Se la Lega frena, Forza Italia accelera. Il ministro degli Esteri Antonio Tajani annuncia che «il nuovo pacchetto di aiuti militari è già pronto» e verrà firmato «nelle prossime ore». La linea azzurra è chiara: l’Italia continuerà a sostenere Kiev perché «è ancora sotto attacco».
La tensione si sposta così anche sul terreno interno. Il senatore leghista Gianluca Cantalamessa, responsabile del dipartimento antimafia, considera «sbagliato» il paragone proposto da Crosetto, mentre Andrea Crippa definisce le parole di Salvini «un richiamo al buon senso». La richiesta della Lega è una sola: piena trasparenza prima di ulteriori invii militari.
Le opposizioni, naturalmente, colgono l’occasione. Per Enrico Borghi, vicepresidente di Italia Viva, lo scontro dimostra il «doppio volto» della maggioranza: da un lato gli atlantisti, dall’altro «le fascinazioni moscovite». Il Pd, con Piero De Luca, attacca Salvini accusandolo di «minare la credibilità internazionale dell’Italia» e di rendere complicate perfino le missioni istituzionali del ministro della Difesa negli Stati Uniti.

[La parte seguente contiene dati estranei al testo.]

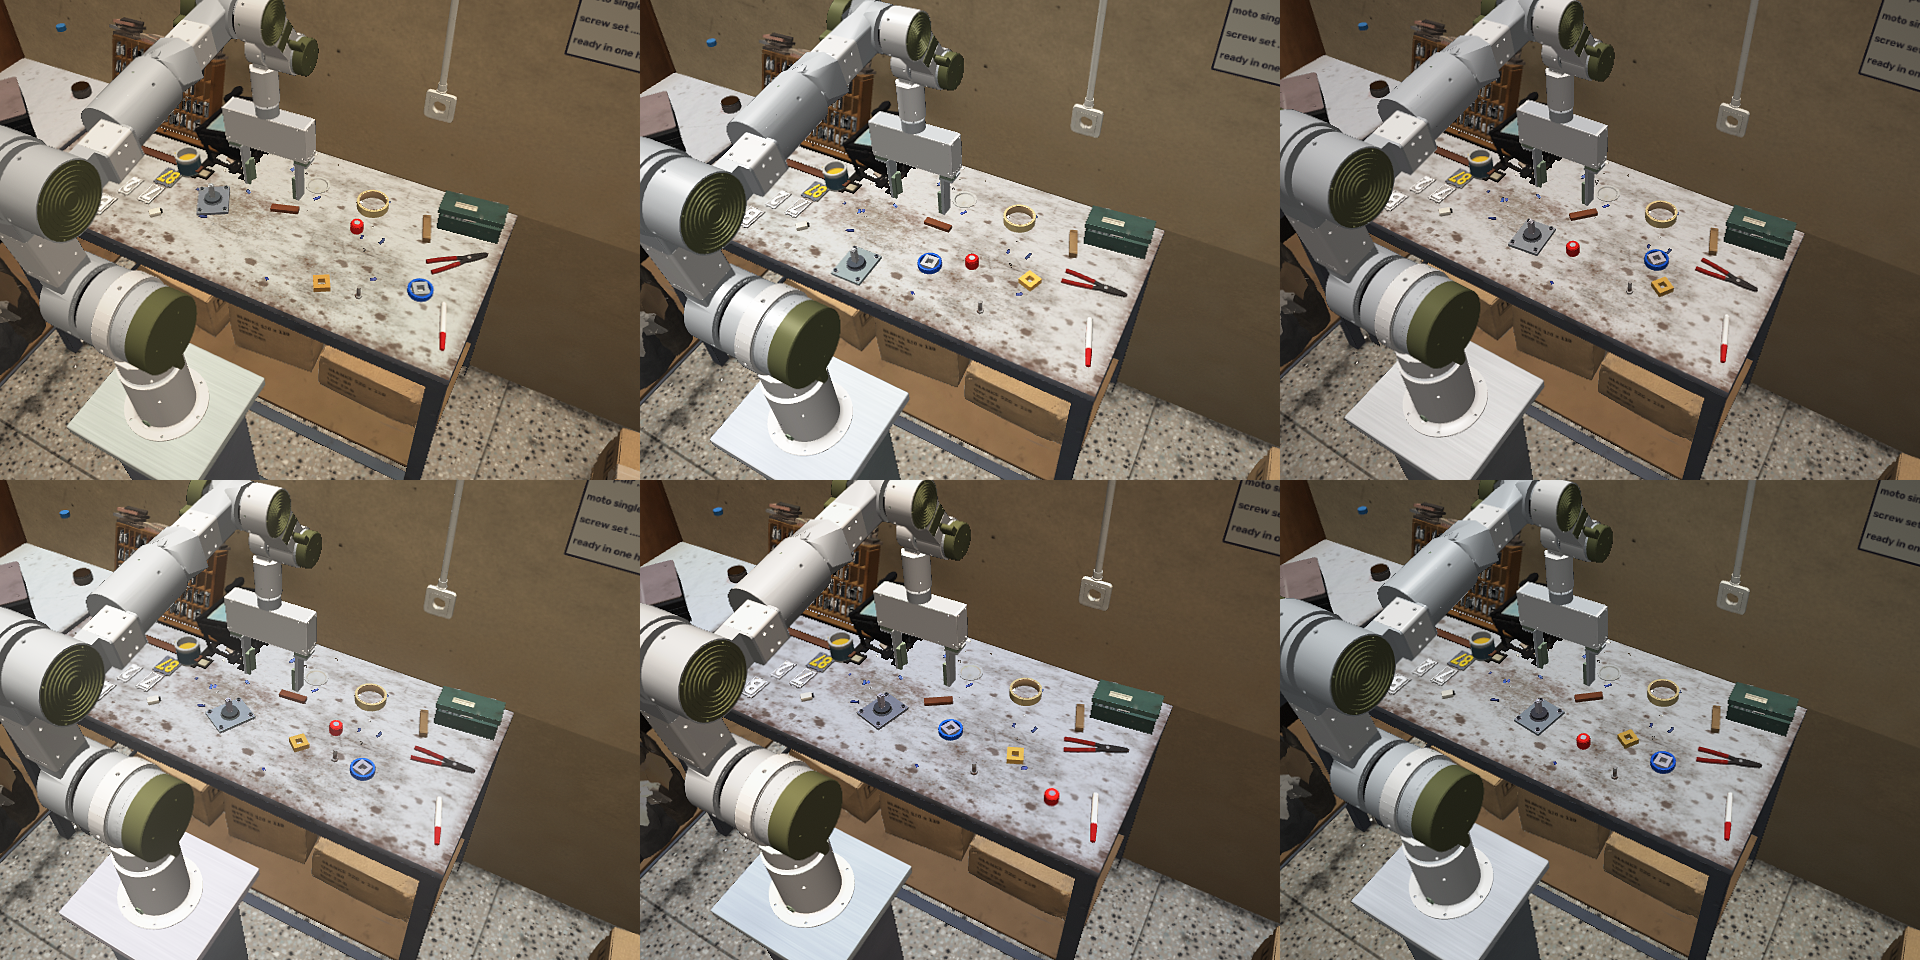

Il Movimento 5 Stelle, invece, punta sulle conseguenze geopolitiche: per Francesco Silvestri e Bruno Marton, «solo gli oltranzisti bellicisti come Meloni e i suoi alleati europei insistono sulle armi». La proposta M5S è diametralmente opposta: inviare «un emissario europeo a Mosca» con un piano di pace concreto e «non più armamenti a Kiev».
La maggioranza, intanto, si prepara a gestire un nuovo passaggio delicato. Il governo è intenzionato ad andare avanti con il dodicesimo pacchetto di aiuti, ma la frattura interna torna a emergere con forza. E il caso corruzione a Kiev è diventato il terreno su cui Salvini e Crosetto misurano, ancora una volta, due visioni opposte della guerra e della postura internazionale dell’Italia.